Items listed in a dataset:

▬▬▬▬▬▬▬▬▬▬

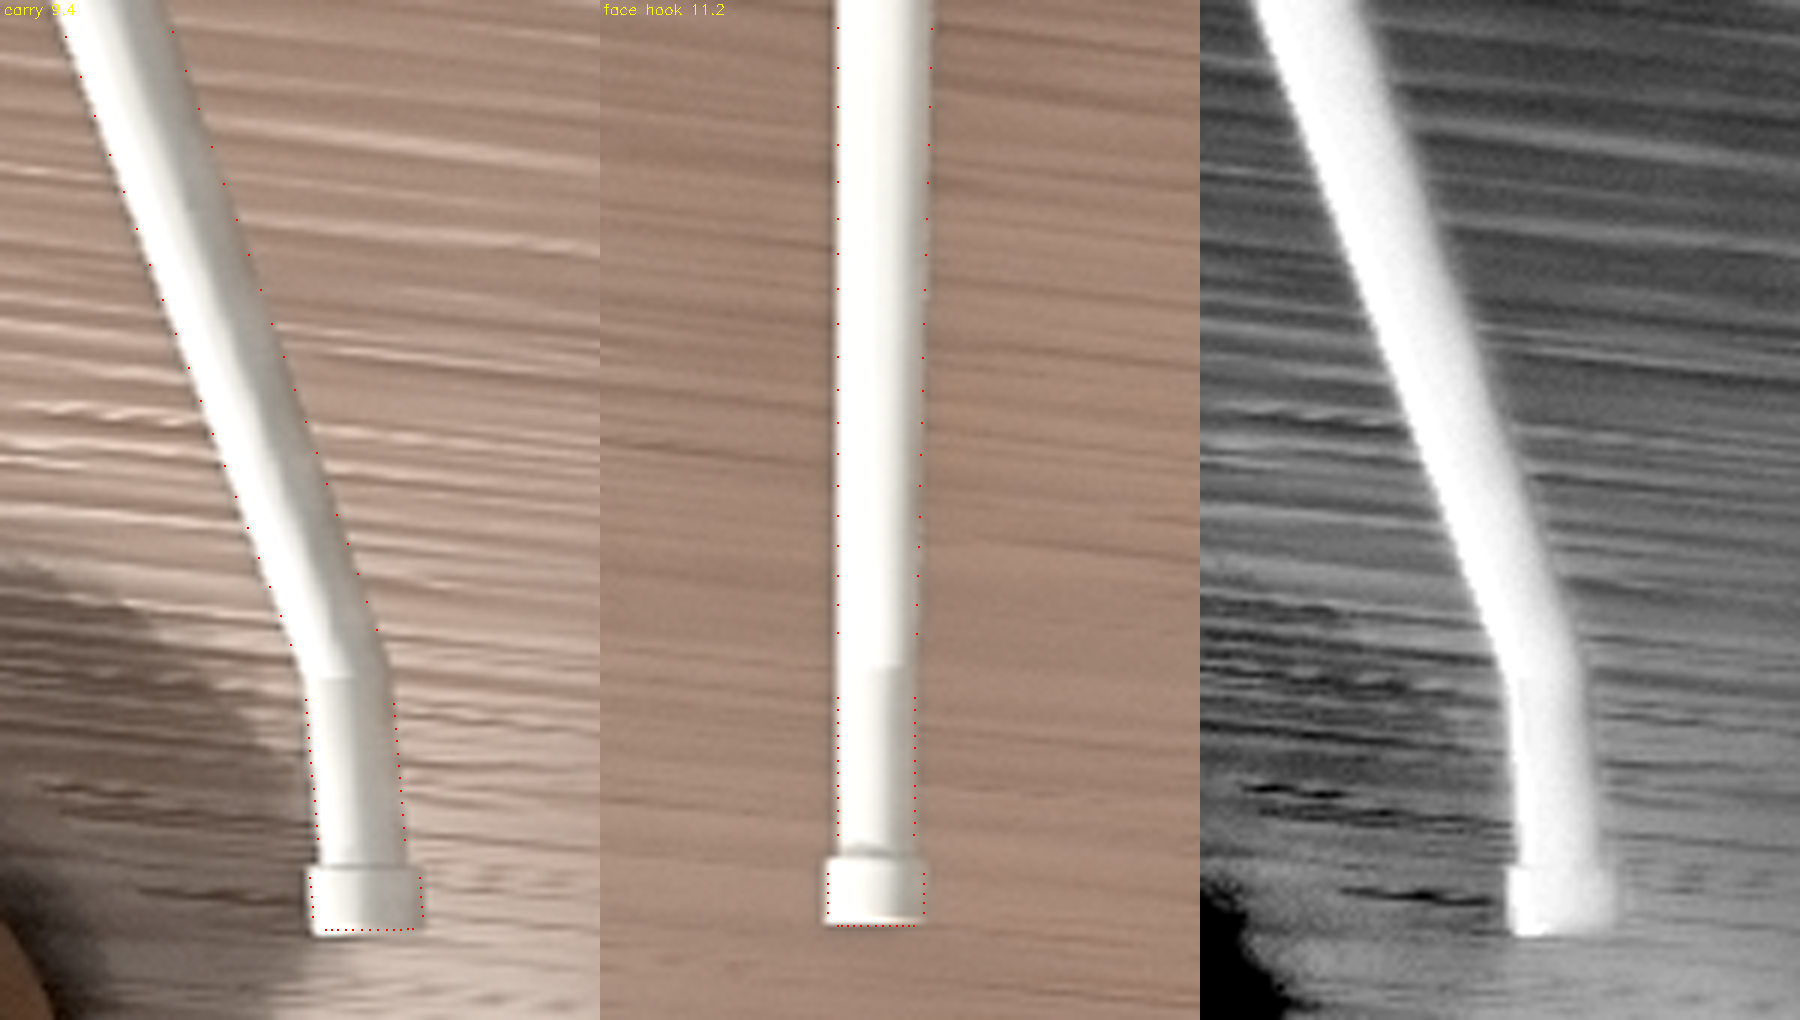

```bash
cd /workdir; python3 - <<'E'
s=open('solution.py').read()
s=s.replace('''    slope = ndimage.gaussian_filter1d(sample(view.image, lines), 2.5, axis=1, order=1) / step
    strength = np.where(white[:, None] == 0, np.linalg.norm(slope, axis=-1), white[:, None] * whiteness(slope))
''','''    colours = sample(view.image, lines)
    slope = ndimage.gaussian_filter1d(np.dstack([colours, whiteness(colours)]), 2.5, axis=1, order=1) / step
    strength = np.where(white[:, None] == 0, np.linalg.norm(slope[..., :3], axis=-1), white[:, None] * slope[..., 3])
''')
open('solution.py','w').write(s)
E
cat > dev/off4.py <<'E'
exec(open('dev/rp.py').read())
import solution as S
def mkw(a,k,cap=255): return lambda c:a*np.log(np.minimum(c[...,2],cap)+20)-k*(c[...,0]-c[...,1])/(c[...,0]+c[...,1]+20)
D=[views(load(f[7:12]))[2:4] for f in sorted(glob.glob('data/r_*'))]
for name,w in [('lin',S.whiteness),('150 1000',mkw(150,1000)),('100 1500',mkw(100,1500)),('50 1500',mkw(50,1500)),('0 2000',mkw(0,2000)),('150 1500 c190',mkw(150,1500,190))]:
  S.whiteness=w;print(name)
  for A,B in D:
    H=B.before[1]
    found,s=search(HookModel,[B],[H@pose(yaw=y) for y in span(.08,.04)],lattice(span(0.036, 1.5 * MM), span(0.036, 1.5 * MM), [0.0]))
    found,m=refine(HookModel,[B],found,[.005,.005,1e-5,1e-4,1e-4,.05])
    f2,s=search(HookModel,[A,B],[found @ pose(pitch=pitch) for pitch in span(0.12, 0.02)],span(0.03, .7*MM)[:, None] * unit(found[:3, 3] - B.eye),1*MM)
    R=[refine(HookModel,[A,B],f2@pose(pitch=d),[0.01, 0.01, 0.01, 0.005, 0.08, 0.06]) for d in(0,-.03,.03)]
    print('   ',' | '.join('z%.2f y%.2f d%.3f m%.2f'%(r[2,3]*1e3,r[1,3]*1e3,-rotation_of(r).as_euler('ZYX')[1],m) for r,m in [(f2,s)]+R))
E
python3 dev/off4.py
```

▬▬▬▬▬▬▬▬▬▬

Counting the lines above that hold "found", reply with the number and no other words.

3